No, the iPhone is not? Should we also believe that advertisers aren't looking at online, that youth don't want something different, and that technology has a way of always going backwards?
The radio industry is in trouble. Its leaders, again, are sticking their heads in the sand hoping it will all go away. The clever ones among them are getting into tomorrow by following the easiest routes, hence Clear Channel's dive into text messaging as the promised NTR Savior. It's just that there are not many variables attached to text messaging, not many ways to use it within a radio industry environment. These shortcomings will become apparent in short time.

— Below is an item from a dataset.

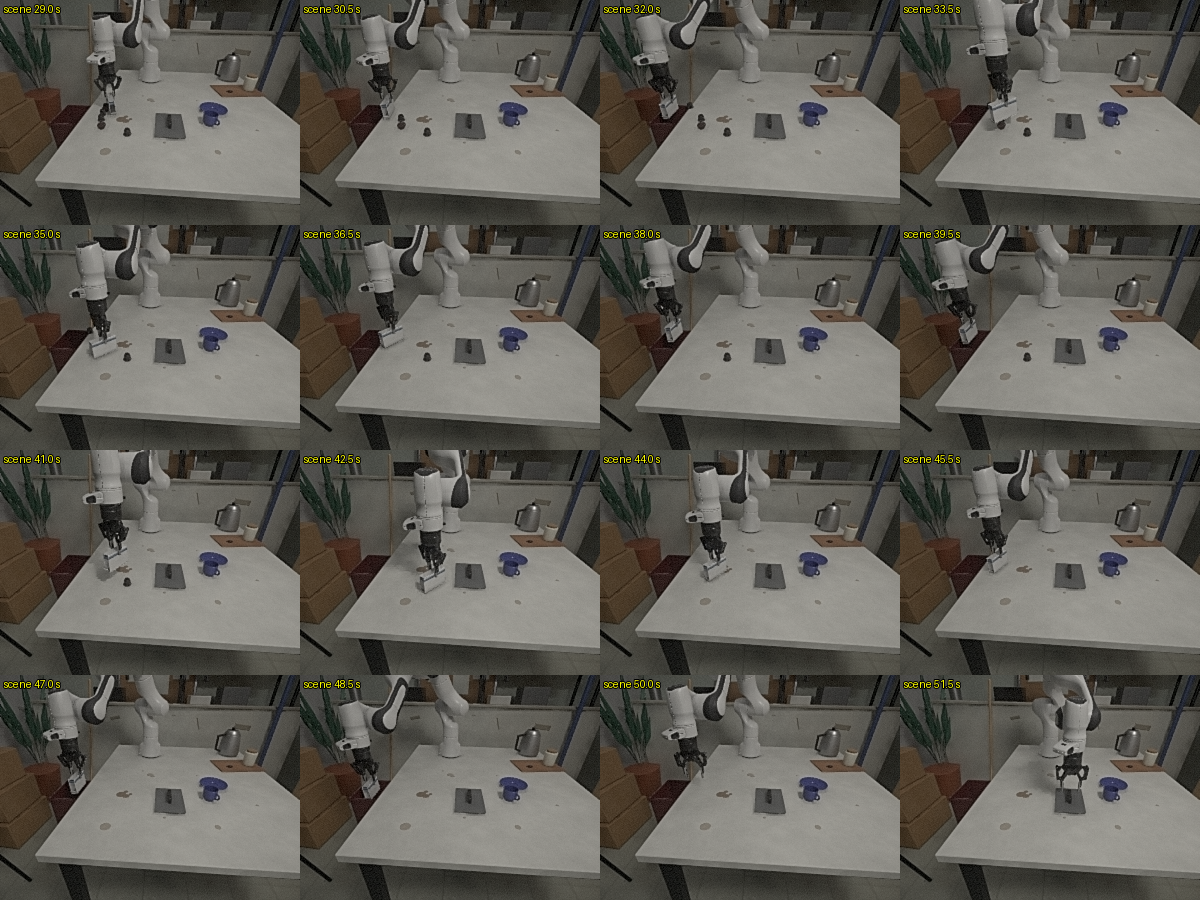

The comment about the iPhone not being "a competitive threat" has me wondering what's going through radio exececutives' minds today? Can they not read that the landscape has changed, that their value lies in the amount of time audience devotes to radio, and that that "time" is growing shorter each year?
Mr. Littlejohn, there is a movement in progress. You're competing for the public's attention and not doing a very good job of keeping it.
Plus, there's this other item pacing before you: the threat of having to pay performance royalties for over-the-air broadcast IN ADDITION TO your online streams. If this passes (and there's a good chance it will), your stations' operating costs could shoot to staggering heights. That's not good for an industry seeing a 1% drop in revenue for May.
iPhone is a direct competitor in that the iPhone amplifies the shift in what's getting attention today.
If radio is not part of the answer to placing everything a user wants in one unit - aka iPhone - it's destined to diminish at an exponential rate over the next ten years. Keep your eyes on TSL. There'll be no spikes in the future.
The iPhone that I held in my hands amazed me! It has a friendly user interface, colorful easy-to-use icons, fast response. It is a computer with sidepockets for everything that affects my life, and it does not have a radio tuner.
It's not the iPhone that's radio's competition as much as the concept the iPhone represents. Those who are younger understand what's happening. The older ones who are running radio (and every other traditional media) need to understand the rules have changed. All media now comes in one container.
As Mr. Littlejohn demonstrates through his comments, radio execs just don't see that they've been left out.